Problemas de certificação

A FAA também enfrenta uma enorme perda prestígio por ter uma ligação próxima demais com a fabricante de aviões.

Até agora, toda atualização de segurança emitida pela FAA era automaticamente adotada por outras autoridades de certificação no mundo. Isso pode mudar após críticas recentes da Agência de Segurança da Aviação da União Europeia (Easa) e da secretaria de transportes do Canadá.

A associação do setor de companhias aéreas Iata teme que o novo ônus regulatório aumentará ainda mais os atrasos nas entregas de novos aviões. Um teste decisivo essencial será a certificação do 777X, a nova aeronave de longas distâncias da Boeing, que já está um ano atrasada. Um dos primeiros destinatários, a Lufthansa, diz que não espera a entrega antes do final de 2021.

A crise do 737 MAX também teve um grande impacto na economia dos EUA. O secretário americano do Tesouro, Steve Mnuchin, disse em janeiro que os problemas da Boeing poderiam reduzir o PIB do país em cerca de meio ponto percentual este ano, diminuindo as previsões de crescimento realizadas antes da crise desencadeada pelo coronavírus, de 3% para apenas 2,5%.

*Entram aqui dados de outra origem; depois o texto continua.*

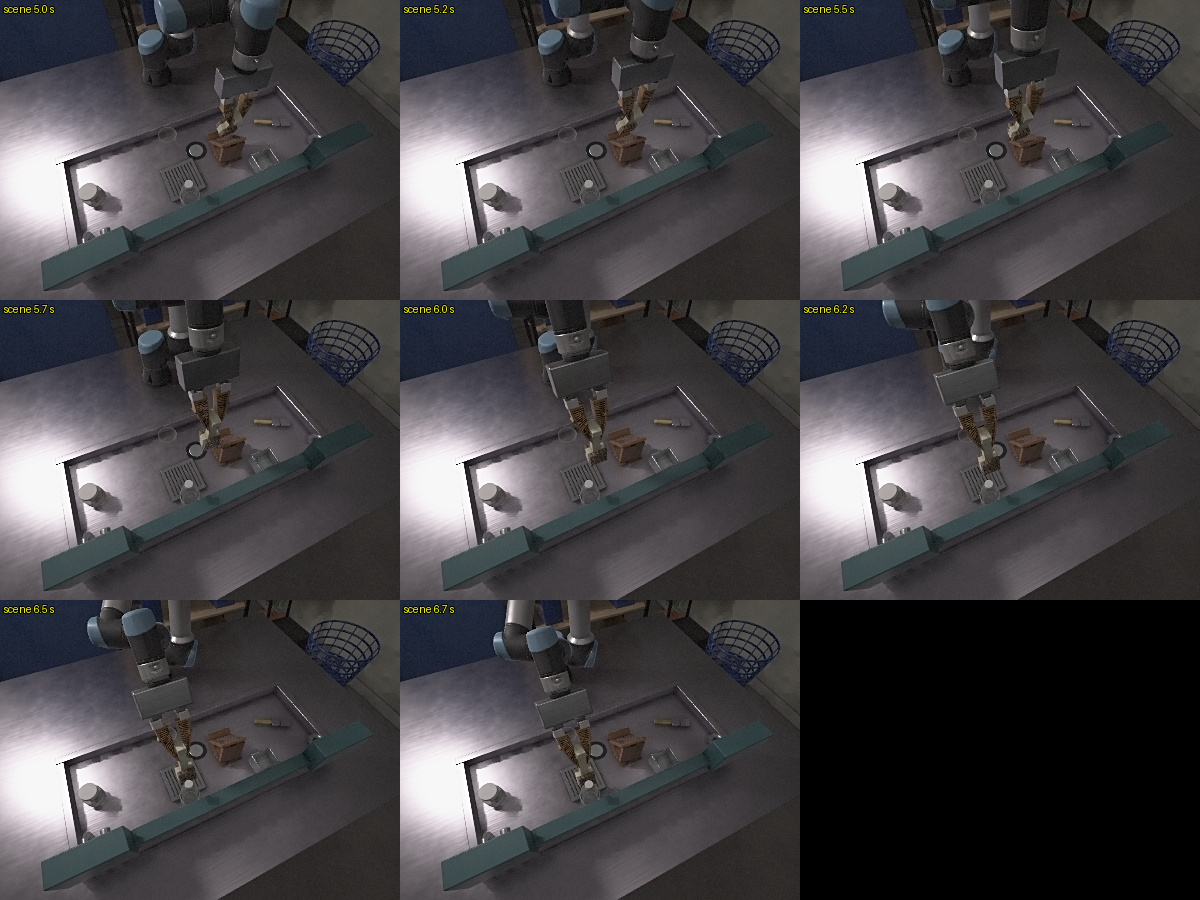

A Boeing admitiu no início deste ano que já estava arcando com cerca de 10 bilhões de dólares em prejuízos relacionados ao escândalo. Mesmo que o 737 MAX retorne aos céus em junho ou julho, os analistas ainda acham que os danos aos lucros da fabricante de aviões dobrarão – isso mesmo antes dos acordos financeiros com os parentes das vítimas dos acidentes.